Abertas as inscrições para o Prêmio Jovem Cientista

Em sua 28ª edição, prêmio procura inovações no setor de alimentos 

Bruna Hirano

O Prêmio Jovem Cientista está com as inscrições abertas até o dia 19 de dezembro. O tema deste ano é Segurança Alimentar e Nutricional e foi proposto com a intenção de impulsionar os candidatos a buscar soluções para diversos problemas que afetam o setor de alimentos. Os subtemas do prêmio são desnutrição e obesidade da população, formas de produzir alimentos sem degradar o ambiente, acesso a alimentos saudáveis para todos, novas tecnologias para produção de alimentos saudáveis e funcionais da biodiversidade brasileira e inovação em política de segurança alimentar para a merenda escolar. Essas são algumas opções de abordagem entre as onze linhas de pesquisas para mestres, doutores e estudantes de ensino superior e cinco subtemas para estudantes do ensino médio.

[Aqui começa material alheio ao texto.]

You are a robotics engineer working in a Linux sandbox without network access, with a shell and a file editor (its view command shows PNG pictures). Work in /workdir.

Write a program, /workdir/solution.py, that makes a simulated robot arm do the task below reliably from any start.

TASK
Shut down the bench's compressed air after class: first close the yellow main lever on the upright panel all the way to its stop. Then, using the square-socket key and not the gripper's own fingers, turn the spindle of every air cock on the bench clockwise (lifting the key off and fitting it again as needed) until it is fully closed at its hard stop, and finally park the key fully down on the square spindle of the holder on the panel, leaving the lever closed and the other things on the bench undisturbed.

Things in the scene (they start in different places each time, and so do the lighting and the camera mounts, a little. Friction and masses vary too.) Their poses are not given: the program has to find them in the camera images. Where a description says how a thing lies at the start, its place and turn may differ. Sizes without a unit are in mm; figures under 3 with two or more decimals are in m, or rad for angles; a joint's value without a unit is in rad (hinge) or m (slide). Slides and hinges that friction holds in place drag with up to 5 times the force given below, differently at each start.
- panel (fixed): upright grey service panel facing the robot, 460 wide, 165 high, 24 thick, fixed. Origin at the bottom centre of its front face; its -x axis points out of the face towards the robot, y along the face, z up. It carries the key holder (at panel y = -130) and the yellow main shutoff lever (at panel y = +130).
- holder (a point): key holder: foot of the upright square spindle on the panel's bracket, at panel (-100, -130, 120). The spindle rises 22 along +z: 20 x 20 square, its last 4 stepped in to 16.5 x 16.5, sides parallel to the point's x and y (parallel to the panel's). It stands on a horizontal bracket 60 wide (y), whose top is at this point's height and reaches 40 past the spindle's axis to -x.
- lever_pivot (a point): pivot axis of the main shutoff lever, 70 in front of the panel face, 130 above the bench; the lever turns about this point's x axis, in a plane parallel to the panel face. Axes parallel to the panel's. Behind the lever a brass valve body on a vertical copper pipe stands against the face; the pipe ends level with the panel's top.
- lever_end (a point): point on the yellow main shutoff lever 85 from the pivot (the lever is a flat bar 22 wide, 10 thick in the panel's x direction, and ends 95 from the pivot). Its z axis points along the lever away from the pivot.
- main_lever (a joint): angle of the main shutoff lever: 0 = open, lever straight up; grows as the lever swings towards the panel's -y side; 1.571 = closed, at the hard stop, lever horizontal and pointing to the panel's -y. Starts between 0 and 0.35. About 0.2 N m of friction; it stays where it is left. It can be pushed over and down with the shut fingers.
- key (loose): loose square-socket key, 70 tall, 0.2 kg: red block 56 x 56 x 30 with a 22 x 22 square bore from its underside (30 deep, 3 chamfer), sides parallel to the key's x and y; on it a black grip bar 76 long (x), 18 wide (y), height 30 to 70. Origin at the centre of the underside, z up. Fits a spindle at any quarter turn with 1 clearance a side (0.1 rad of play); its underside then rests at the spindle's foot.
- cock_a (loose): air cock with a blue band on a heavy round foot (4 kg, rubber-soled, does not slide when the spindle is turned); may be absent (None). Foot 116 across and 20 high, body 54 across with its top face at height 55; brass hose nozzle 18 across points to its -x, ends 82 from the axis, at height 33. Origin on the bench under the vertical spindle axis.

Divulgação do Prêmio Jovem Cientista

(Créditos: Divulgação/Prêmio Jovem Cientista)

O prêmio 

O Prêmio Jovem Cientista foi instituído em 1981 pelo Conselho Nacional de Desenvolvimento Científico e Tecnológico (CNPq) e, desde então, acompanha a trajetória acadêmica e profissional de todos os seus vencedores. As gratificações vão desde bolsas de estudos do CNPq até valores em dinheiro e computadores. Os prêmios para os primeiros lugares são R$35 mil na categoria mestre e doutor, R$18 mil para a categoria estudante do ensino superior e um Macbook Pro 13″ para a categoria estudante do ensino médio.

Ganhadores das edições anteriores

Gustavo Meirelles Lima é o ganhador da edição de 2013 do prêmio, cujo tema foi “Água – Desafios da Sociedade”. O que o motivou a participar foi a sua formação em Engenharia Hídrica e a linha de pesquisa desenvolvida em seu mestrado, que contemplava uma das categorias.

O projeto foi sobre a geração de energia em sistemas de abastecimento de água. “Alguns dos sistemas são favorecidos por sua topografia e praticamente não consomem energia para produzir e distribuir água. Entretanto, muitos deles sofrem com problemas de alta pressão na rede, o que gera um maior volume de vazamentos e uma frequência maior de rompimentos das tubulações. Nossa ideia foi aproveitar esse excesso de pressão para gerar energia, além de controlar a pressão na rede, gerando um duplo benefício. Para isso, utilizamos bombas funcionando em reverso como turbina para reduzir o custo do projeto, realizando o estudo de três sistemas diferentes, o que permitiu a grande viabilidade econômica. Também fizemos ensaios em laboratório para comprovar a viabilidade técnica”, explica o ganhador.

Inscrições terminam em dezembro (Foto: Divulgação)

As inscrições para o prêmio terminam em 19 dezembro. (Créditos: Divulgação)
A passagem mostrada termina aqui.